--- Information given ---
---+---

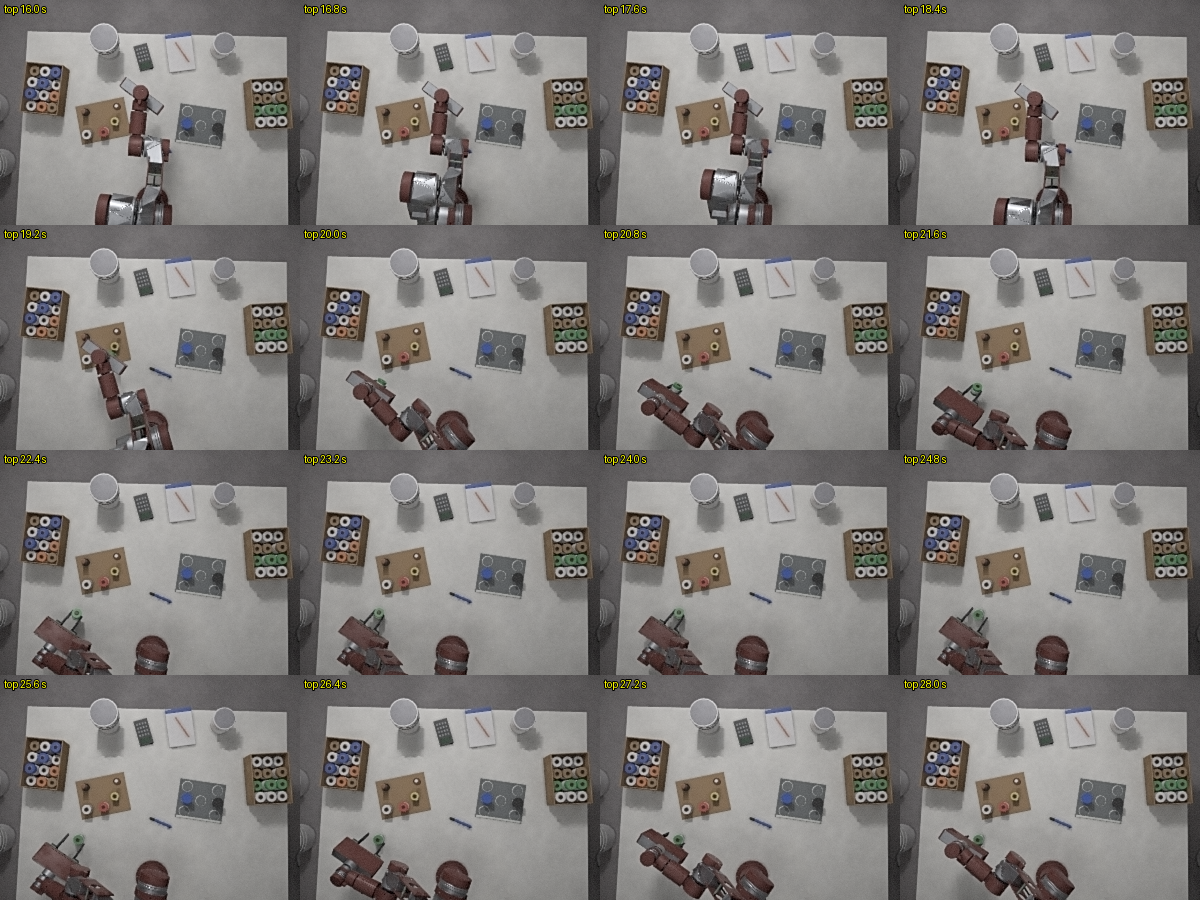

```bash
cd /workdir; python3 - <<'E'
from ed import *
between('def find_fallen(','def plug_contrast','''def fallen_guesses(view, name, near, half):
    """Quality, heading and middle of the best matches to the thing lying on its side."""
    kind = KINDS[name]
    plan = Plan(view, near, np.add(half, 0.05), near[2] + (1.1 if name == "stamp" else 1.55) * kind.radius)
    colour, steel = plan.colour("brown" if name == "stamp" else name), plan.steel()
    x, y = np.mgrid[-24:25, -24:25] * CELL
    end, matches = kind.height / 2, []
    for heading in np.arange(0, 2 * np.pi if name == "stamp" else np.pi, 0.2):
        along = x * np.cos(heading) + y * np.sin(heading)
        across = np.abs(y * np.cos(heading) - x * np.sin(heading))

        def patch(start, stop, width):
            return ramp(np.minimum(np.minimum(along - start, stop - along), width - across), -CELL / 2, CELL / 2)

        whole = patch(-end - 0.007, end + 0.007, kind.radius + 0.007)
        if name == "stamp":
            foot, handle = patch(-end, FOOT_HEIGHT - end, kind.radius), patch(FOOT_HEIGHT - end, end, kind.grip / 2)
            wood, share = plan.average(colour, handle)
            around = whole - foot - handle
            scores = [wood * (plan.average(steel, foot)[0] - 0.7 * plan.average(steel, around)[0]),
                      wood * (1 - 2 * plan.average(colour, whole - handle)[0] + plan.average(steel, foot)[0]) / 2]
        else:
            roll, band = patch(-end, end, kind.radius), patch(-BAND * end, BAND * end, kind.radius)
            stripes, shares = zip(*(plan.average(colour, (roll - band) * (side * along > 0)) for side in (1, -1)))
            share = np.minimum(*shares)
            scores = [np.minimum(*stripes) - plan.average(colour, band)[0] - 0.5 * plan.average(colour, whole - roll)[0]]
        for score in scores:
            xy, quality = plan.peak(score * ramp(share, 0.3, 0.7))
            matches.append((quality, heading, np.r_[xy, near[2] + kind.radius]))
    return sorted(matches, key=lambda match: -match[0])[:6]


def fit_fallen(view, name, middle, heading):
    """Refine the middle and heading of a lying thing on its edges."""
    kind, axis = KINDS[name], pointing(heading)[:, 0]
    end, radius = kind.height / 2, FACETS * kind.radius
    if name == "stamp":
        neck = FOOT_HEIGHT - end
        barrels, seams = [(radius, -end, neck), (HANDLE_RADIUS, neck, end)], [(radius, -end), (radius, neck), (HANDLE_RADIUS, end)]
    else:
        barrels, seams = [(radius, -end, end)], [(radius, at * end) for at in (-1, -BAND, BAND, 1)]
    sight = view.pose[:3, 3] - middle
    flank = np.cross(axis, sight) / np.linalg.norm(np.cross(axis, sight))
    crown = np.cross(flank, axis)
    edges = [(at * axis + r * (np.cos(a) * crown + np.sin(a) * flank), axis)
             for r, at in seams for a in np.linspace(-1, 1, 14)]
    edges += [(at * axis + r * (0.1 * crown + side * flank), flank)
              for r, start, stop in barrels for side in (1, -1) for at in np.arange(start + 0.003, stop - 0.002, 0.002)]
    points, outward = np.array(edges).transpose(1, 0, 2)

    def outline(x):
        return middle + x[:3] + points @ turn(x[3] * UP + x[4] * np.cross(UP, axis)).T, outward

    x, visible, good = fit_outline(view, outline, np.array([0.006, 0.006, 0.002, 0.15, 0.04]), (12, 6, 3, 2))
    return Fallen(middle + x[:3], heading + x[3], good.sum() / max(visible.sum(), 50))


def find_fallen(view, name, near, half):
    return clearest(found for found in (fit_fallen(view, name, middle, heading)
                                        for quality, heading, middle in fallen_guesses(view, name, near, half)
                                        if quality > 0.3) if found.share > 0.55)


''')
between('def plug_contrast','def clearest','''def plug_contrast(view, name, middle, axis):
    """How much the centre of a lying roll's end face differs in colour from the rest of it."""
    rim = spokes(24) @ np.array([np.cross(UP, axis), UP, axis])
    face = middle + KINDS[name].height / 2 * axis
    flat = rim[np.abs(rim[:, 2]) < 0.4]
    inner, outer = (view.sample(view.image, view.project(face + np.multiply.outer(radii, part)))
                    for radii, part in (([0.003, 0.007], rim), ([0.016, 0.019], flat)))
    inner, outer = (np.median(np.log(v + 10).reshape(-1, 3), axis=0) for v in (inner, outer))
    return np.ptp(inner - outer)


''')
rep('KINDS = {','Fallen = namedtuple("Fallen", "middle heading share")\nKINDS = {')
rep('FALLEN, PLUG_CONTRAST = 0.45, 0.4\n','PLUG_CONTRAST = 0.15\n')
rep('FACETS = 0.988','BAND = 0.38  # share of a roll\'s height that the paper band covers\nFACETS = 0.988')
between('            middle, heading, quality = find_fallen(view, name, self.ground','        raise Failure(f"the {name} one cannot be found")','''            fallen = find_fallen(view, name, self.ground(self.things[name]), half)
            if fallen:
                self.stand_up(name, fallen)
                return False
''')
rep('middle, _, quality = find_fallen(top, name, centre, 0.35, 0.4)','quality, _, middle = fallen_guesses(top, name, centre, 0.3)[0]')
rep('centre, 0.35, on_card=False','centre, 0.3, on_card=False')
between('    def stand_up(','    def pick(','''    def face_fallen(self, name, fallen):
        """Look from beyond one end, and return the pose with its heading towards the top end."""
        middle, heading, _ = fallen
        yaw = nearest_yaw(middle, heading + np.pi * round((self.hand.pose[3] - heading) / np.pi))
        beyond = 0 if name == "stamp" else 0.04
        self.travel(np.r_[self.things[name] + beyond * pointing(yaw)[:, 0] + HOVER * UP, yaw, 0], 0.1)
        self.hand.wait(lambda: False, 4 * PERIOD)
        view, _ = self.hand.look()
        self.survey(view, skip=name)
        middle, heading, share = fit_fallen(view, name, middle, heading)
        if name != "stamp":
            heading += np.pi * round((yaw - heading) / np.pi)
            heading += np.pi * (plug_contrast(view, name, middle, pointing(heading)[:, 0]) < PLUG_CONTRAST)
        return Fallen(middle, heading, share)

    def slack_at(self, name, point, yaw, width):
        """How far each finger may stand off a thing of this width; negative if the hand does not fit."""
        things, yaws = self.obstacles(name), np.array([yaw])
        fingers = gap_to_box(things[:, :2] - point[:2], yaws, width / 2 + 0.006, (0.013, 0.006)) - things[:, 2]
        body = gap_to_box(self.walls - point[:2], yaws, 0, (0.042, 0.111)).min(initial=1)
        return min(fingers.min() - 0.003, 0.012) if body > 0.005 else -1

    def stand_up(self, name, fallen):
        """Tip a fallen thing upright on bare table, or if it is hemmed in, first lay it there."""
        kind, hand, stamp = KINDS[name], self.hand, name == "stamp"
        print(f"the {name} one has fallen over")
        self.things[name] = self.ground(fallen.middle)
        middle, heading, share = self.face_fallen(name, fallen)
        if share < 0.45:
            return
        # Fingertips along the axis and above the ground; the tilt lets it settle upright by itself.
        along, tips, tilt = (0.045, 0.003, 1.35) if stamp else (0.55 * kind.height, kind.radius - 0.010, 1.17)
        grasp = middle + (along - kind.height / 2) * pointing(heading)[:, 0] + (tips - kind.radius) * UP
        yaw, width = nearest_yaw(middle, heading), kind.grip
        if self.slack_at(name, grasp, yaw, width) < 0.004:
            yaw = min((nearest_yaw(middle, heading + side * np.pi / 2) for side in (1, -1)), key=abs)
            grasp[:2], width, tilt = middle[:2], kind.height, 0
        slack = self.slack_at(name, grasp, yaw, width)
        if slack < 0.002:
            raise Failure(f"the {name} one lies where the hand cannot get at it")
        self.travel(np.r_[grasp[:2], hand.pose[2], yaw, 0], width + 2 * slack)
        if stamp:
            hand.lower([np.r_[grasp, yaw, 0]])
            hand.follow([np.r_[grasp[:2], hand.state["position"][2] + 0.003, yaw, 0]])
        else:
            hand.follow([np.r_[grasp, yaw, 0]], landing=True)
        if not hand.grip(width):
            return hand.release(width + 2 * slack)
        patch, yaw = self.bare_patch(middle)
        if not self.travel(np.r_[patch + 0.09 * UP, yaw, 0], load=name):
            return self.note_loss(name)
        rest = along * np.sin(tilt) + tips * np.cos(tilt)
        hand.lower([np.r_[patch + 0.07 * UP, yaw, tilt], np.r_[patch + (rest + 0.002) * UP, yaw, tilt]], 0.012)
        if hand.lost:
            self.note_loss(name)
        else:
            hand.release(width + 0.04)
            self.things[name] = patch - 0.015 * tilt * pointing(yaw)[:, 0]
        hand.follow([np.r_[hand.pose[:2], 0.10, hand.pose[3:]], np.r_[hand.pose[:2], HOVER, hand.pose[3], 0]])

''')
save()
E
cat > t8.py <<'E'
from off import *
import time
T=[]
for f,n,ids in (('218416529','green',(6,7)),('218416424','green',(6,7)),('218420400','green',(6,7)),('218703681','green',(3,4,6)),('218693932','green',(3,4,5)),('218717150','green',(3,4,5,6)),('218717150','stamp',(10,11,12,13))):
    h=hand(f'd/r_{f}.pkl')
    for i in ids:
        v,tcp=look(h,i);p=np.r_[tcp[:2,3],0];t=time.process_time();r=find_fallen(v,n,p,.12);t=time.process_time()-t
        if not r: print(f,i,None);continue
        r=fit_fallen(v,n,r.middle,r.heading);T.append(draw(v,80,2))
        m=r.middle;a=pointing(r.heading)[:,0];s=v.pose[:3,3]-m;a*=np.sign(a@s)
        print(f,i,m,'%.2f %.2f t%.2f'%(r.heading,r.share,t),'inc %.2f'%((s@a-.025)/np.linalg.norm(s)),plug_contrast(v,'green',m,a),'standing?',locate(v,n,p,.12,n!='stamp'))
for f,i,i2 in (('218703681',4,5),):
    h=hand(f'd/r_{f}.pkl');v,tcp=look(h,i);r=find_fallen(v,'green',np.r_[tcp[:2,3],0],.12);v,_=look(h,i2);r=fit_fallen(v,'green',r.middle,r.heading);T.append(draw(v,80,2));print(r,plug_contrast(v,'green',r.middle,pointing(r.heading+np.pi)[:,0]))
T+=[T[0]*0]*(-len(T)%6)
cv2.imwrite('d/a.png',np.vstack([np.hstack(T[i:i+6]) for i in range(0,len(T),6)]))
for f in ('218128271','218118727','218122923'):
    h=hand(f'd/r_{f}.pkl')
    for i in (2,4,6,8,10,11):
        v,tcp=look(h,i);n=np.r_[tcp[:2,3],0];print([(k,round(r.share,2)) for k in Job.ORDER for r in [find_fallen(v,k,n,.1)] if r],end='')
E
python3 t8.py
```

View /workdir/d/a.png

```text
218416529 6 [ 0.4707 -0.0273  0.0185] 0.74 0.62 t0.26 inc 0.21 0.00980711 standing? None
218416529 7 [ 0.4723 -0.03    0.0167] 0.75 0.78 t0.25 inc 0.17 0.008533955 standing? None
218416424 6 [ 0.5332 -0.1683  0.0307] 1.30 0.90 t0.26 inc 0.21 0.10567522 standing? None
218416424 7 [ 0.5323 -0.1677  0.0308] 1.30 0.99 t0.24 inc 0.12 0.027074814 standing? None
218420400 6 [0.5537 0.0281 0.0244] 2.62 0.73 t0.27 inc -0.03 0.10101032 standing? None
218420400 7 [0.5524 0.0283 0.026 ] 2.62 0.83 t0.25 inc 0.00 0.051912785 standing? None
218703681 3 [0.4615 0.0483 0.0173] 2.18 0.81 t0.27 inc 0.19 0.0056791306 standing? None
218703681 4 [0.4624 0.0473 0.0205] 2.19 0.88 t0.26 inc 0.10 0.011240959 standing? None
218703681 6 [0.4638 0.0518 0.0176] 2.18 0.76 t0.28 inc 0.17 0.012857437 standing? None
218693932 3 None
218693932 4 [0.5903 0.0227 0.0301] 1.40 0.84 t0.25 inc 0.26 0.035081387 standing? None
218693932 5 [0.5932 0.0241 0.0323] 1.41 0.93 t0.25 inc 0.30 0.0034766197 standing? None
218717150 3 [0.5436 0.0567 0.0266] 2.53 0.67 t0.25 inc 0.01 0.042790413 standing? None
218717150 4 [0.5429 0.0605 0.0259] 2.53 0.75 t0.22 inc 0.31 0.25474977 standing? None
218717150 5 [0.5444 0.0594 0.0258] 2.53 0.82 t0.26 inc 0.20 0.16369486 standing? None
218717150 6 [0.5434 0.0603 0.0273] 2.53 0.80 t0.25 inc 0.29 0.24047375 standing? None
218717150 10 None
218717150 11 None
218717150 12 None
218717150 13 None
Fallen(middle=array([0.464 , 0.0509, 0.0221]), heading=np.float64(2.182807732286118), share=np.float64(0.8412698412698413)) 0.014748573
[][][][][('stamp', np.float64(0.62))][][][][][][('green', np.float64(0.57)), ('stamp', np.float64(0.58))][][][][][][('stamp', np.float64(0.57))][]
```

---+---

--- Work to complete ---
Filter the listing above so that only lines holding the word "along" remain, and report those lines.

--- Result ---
        along = x * np.cos(heading) + y * np.sin(heading)
            return ramp(np.minimum(np.minimum(along - start, stop - along), width - across), -CELL / 2, CELL / 2)
            stripes, shares = zip(*(plan.average(colour, (roll - band) * (side * along > 0)) for side in (1, -1)))
        # Fingertips along the axis and above the ground; the tilt lets it settle upright by itself.
        along, tips, tilt = (0.045, 0.003, 1.35) if stamp else (0.55 * kind.height, kind.radius - 0.010, 1.17)
        grasp = middle + (along - kind.height / 2) * pointing(heading)[:, 0] + (tips - kind.radius) * UP
        rest = along * np.sin(tilt) + tips * np.cos(tilt)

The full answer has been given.